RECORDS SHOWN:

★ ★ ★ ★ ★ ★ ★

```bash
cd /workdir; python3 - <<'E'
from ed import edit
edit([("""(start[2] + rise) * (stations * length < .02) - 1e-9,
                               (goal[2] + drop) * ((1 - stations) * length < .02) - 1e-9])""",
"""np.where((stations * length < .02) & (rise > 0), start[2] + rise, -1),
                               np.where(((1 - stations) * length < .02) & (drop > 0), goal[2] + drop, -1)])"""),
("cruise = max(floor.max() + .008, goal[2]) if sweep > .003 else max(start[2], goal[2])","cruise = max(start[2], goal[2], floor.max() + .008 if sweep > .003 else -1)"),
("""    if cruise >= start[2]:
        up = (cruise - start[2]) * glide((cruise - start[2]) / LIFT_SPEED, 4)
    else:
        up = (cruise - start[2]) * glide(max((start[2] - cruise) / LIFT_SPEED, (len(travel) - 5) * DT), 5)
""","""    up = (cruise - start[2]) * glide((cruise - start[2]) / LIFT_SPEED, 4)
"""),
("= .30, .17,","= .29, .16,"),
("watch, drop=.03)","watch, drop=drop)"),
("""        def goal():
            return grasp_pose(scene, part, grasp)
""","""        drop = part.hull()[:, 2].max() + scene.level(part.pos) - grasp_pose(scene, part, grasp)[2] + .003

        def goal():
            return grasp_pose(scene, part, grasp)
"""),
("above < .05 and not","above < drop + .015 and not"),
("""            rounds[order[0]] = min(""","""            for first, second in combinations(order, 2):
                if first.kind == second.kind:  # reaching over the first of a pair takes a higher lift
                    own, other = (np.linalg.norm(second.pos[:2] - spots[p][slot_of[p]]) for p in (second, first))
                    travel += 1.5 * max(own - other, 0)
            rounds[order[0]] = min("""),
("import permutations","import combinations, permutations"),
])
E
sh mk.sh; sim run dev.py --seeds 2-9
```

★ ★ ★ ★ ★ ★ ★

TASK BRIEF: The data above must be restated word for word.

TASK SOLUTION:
```bash
cd /workdir; python3 - <<'E'
from ed import edit
edit([("""(start[2] + rise) * (stations * length < .02) - 1e-9,
                               (goal[2] + drop) * ((1 - stations) * length < .02) - 1e-9])""",
"""np.where((stations * length < .02) & (rise > 0), start[2] + rise, -1),
                               np.where(((1 - stations) * length < .02) & (drop > 0), goal[2] + drop, -1)])"""),
("cruise = max(floor.max() + .008, goal[2]) if sweep > .003 else max(start[2], goal[2])","cruise = max(start[2], goal[2], floor.max() + .008 if sweep > .003 else -1)"),
("""    if cruise >= start[2]:
        up = (cruise - start[2]) * glide((cruise - start[2]) / LIFT_SPEED, 4)
    else:
        up = (cruise - start[2]) * glide(max((start[2] - cruise) / LIFT_SPEED, (len(travel) - 5) * DT), 5)
""","""    up = (cruise - start[2]) * glide((cruise - start[2]) / LIFT_SPEED, 4)
"""),
("= .30, .17,","= .29, .16,"),
("watch, drop=.03)","watch, drop=drop)"),
("""        def goal():
            return grasp_pose(scene, part, grasp)
""","""        drop = part.hull()[:, 2].max() + scene.level(part.pos) - grasp_pose(scene, part, grasp)[2] + .003

        def goal():
            return grasp_pose(scene, part, grasp)
"""),
("above < .05 and not","above < drop + .015 and not"),
("""            rounds[order[0]] = min(""","""            for first, second in combinations(order, 2):
                if first.kind == second.kind:  # reaching over the first of a pair takes a higher lift
                    own, other = (np.linalg.norm(second.pos[:2] - spots[p][slot_of[p]]) for p in (second, first))
                    travel += 1.5 * max(own - other, 0)
            rounds[order[0]] = min("""),
("import permutations","import combinations, permutations"),
])
E
sh mk.sh; sim run dev.py --seeds 2-9
```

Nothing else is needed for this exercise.